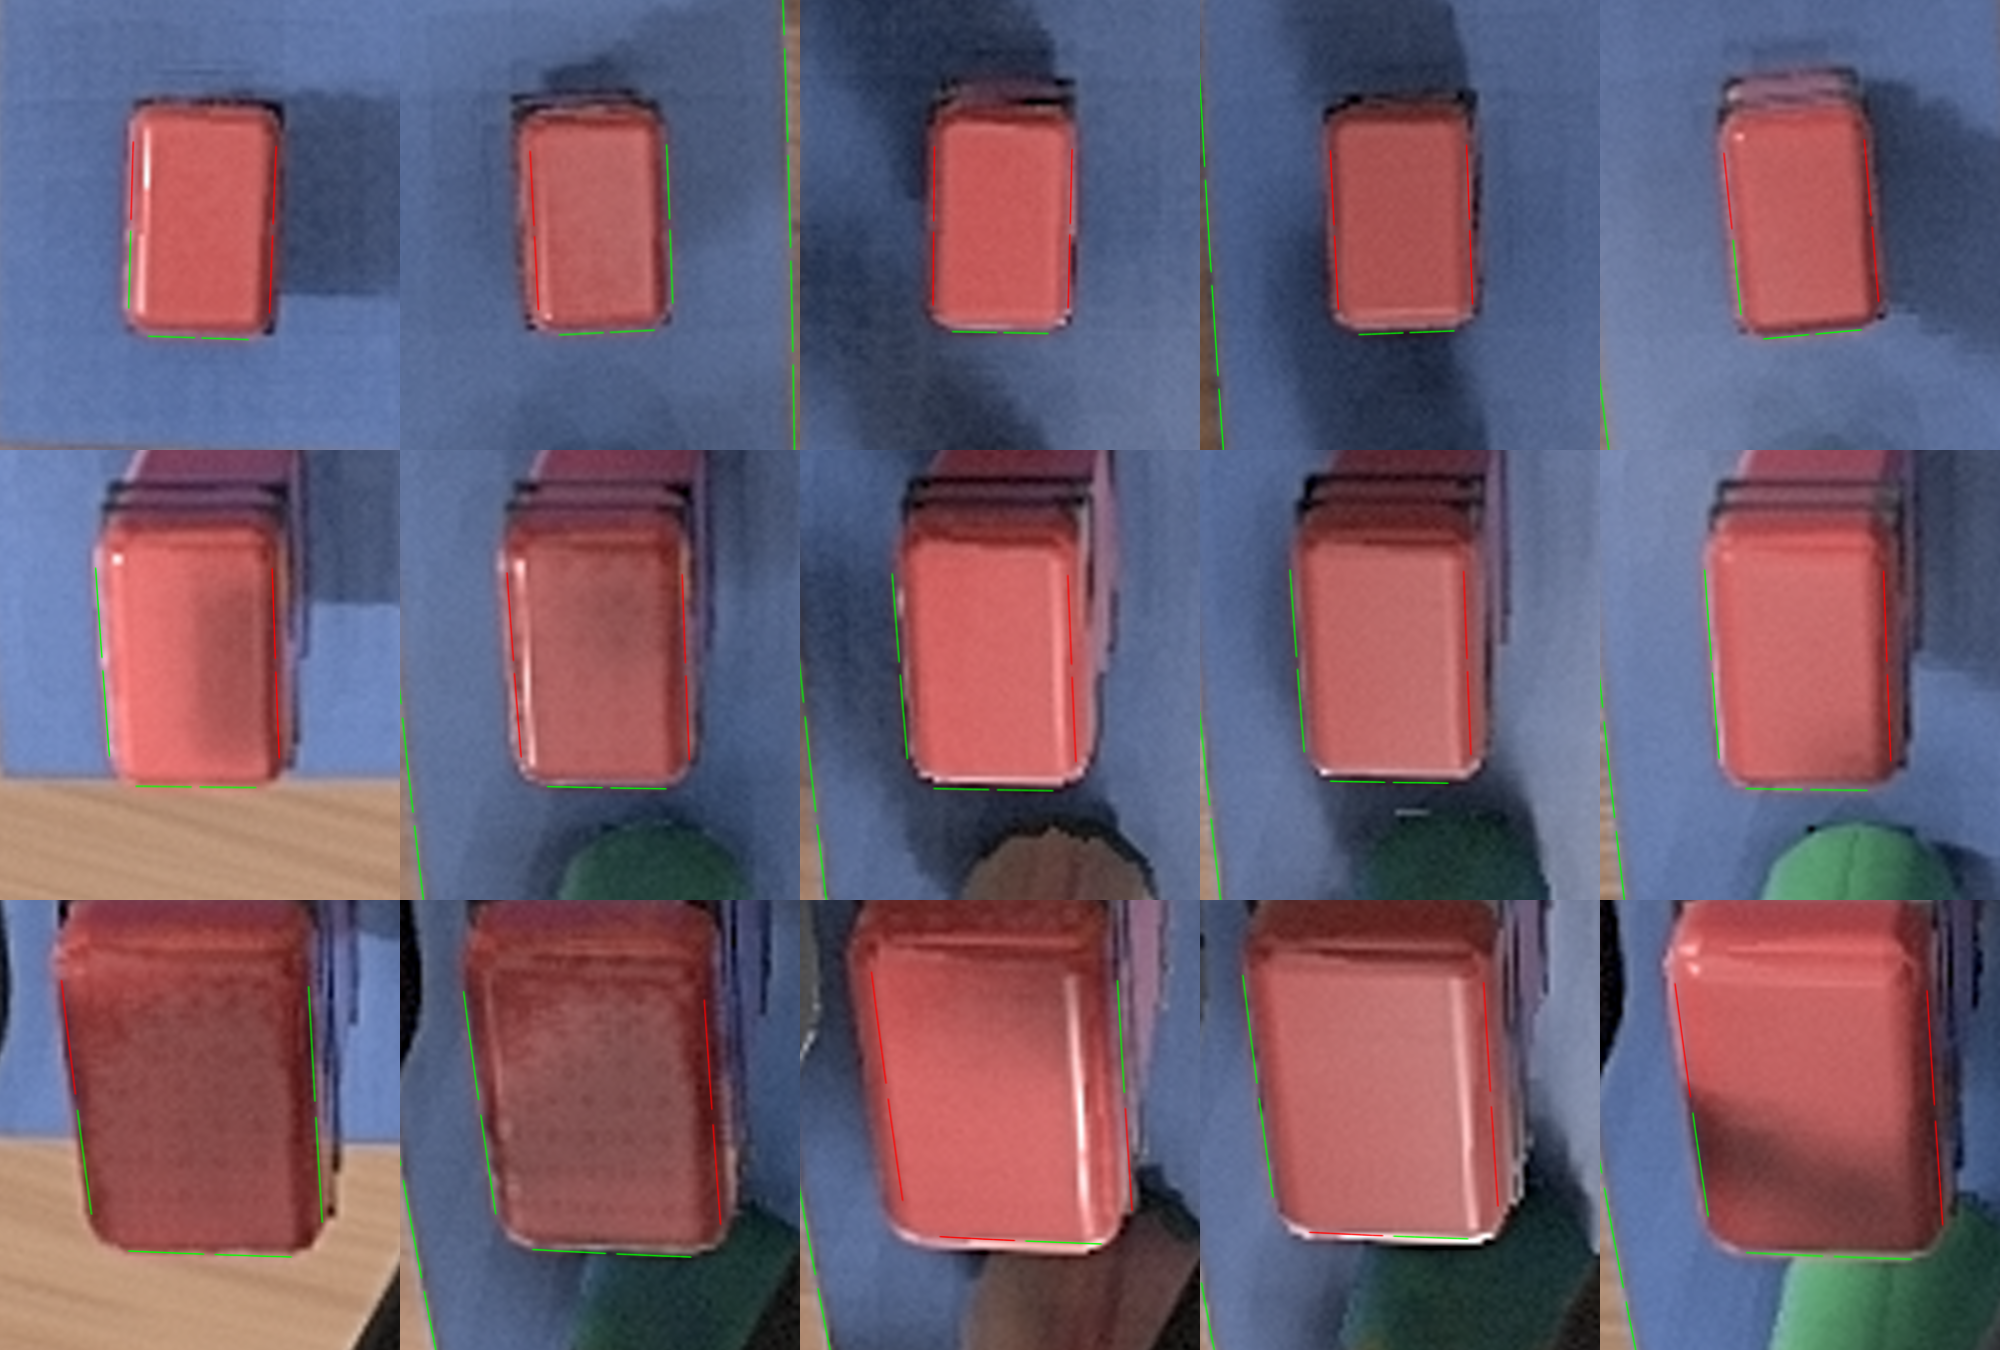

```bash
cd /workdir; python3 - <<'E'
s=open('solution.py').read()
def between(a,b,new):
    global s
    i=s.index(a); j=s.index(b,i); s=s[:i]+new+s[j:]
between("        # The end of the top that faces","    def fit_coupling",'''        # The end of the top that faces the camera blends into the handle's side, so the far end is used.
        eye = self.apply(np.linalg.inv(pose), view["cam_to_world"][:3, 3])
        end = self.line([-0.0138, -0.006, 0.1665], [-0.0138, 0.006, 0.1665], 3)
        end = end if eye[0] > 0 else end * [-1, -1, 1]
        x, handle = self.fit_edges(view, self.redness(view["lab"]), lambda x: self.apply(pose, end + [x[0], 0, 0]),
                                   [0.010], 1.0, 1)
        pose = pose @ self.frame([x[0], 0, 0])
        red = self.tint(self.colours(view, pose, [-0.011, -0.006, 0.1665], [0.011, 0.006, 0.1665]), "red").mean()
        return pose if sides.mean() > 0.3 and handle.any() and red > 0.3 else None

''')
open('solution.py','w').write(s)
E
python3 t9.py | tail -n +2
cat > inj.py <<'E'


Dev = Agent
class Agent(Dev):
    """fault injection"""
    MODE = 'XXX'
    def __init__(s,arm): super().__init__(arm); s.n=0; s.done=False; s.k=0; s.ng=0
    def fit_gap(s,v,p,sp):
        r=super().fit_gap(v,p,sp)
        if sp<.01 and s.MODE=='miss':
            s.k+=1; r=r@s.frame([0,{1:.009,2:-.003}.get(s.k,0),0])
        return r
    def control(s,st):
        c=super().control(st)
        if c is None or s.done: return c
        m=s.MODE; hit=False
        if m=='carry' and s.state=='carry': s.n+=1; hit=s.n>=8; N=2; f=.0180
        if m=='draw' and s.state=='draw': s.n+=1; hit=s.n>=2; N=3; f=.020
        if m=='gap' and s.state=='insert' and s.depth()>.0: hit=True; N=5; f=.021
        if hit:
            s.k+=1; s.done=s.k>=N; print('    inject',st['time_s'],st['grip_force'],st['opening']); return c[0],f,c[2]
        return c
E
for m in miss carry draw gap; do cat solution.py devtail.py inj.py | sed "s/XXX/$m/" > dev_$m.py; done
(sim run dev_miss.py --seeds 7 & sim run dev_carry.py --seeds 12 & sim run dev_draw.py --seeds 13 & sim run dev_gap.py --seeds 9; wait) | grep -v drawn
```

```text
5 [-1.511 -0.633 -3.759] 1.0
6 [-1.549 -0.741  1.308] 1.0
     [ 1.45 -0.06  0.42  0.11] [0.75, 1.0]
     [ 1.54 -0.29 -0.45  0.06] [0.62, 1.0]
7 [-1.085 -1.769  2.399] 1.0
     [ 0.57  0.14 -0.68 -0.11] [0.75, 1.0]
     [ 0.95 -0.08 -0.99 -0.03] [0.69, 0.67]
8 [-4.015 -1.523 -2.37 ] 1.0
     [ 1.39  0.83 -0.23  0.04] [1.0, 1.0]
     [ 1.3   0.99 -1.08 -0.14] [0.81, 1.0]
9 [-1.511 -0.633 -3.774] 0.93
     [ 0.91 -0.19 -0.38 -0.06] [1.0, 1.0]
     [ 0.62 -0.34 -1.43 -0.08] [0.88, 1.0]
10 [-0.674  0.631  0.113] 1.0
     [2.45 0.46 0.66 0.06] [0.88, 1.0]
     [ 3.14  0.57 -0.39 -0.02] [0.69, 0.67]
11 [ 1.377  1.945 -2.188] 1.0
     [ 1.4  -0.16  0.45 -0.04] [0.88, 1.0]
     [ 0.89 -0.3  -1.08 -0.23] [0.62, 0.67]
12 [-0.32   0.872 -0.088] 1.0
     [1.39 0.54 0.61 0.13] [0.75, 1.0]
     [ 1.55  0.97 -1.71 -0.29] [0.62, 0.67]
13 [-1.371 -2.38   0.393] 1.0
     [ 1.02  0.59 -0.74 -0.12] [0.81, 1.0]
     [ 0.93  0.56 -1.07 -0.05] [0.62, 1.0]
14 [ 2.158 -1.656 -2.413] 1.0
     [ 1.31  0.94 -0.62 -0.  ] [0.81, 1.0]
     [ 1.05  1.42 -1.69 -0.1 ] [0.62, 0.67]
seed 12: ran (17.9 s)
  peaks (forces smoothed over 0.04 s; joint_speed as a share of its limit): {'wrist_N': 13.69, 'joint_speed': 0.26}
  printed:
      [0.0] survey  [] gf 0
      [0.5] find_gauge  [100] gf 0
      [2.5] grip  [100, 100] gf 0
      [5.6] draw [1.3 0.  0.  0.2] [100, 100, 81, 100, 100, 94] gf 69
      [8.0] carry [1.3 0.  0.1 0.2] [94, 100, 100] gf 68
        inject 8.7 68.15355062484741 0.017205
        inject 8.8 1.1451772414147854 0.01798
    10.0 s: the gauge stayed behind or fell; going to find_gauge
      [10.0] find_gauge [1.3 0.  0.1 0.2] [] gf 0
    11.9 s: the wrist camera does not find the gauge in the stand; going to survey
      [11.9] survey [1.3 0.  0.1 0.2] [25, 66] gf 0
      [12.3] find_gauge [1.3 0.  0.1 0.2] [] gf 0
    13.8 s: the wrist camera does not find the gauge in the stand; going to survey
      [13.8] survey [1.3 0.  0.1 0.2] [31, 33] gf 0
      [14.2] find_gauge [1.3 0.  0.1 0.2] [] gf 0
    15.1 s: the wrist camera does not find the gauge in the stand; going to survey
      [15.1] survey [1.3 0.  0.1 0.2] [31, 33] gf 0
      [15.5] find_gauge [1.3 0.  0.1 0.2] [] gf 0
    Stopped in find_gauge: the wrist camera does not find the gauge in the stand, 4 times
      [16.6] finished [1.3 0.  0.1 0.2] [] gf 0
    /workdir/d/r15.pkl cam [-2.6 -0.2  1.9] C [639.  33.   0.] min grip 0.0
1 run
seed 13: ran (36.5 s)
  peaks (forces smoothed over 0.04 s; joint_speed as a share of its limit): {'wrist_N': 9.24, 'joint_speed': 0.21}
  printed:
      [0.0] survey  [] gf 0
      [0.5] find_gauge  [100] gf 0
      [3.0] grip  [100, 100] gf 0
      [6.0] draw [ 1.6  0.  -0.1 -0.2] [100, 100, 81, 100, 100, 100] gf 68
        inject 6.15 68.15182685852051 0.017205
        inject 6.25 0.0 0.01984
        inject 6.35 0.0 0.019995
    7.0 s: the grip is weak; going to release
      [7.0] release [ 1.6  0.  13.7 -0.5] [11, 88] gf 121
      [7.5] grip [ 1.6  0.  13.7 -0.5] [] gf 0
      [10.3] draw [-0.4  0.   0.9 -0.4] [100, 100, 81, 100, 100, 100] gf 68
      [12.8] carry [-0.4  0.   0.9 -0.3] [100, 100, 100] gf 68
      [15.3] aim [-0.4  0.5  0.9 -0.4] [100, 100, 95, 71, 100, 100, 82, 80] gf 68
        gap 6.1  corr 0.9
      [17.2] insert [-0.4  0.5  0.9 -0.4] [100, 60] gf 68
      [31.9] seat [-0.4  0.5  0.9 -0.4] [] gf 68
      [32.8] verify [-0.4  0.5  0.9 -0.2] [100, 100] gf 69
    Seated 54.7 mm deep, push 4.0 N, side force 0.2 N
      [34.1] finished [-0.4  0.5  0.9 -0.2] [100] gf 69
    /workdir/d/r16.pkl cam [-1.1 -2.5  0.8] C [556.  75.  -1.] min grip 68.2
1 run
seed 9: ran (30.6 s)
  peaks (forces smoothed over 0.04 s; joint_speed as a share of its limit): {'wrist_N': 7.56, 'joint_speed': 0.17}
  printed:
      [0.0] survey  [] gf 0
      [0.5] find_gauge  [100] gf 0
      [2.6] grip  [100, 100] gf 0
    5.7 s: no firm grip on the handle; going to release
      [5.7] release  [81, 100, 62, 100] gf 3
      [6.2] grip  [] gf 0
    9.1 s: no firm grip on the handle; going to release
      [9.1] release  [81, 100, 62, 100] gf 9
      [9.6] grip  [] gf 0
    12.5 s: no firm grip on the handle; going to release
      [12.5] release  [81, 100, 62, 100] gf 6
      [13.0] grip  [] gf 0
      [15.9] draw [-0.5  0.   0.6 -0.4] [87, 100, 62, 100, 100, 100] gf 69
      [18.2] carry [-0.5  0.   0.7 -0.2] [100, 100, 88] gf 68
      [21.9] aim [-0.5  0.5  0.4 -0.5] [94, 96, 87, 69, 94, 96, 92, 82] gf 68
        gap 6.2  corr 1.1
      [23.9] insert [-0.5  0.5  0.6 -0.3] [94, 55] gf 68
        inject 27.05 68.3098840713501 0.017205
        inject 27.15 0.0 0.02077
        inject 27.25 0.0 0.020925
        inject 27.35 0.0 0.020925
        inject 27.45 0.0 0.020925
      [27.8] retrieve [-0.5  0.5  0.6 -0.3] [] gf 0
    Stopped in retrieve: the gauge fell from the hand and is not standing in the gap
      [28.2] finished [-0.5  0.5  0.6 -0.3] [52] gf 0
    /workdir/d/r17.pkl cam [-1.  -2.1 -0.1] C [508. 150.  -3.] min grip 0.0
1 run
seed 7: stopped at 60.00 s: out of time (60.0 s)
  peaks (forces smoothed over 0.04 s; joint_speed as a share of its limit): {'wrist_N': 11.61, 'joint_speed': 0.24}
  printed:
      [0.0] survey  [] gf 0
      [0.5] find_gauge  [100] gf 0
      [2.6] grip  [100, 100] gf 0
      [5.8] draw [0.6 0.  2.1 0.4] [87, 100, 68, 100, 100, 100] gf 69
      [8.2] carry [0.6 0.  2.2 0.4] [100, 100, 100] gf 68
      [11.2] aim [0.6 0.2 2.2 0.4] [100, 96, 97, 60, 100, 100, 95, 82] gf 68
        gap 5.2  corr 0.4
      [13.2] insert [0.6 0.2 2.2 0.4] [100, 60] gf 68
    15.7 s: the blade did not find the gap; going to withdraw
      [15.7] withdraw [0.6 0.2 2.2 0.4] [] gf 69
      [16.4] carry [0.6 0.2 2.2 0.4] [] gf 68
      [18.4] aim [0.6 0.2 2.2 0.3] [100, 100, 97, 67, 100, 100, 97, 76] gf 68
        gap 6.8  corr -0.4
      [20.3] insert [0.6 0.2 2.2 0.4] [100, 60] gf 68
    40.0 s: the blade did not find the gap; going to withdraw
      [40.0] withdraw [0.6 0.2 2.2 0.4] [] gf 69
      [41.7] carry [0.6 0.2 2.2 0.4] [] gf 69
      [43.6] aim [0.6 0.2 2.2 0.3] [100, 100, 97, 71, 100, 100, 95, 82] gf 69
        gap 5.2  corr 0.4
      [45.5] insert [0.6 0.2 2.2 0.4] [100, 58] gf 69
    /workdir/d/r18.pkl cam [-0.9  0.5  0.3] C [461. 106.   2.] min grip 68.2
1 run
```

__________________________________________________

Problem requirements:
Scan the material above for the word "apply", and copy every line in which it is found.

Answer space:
        eye = self.apply(np.linalg.inv(pose), view["cam_to_world"][:3, 3])
        x, handle = self.fit_edges(view, self.redness(view["lab"]), lambda x: self.apply(pose, end + [x[0], 0, 0]),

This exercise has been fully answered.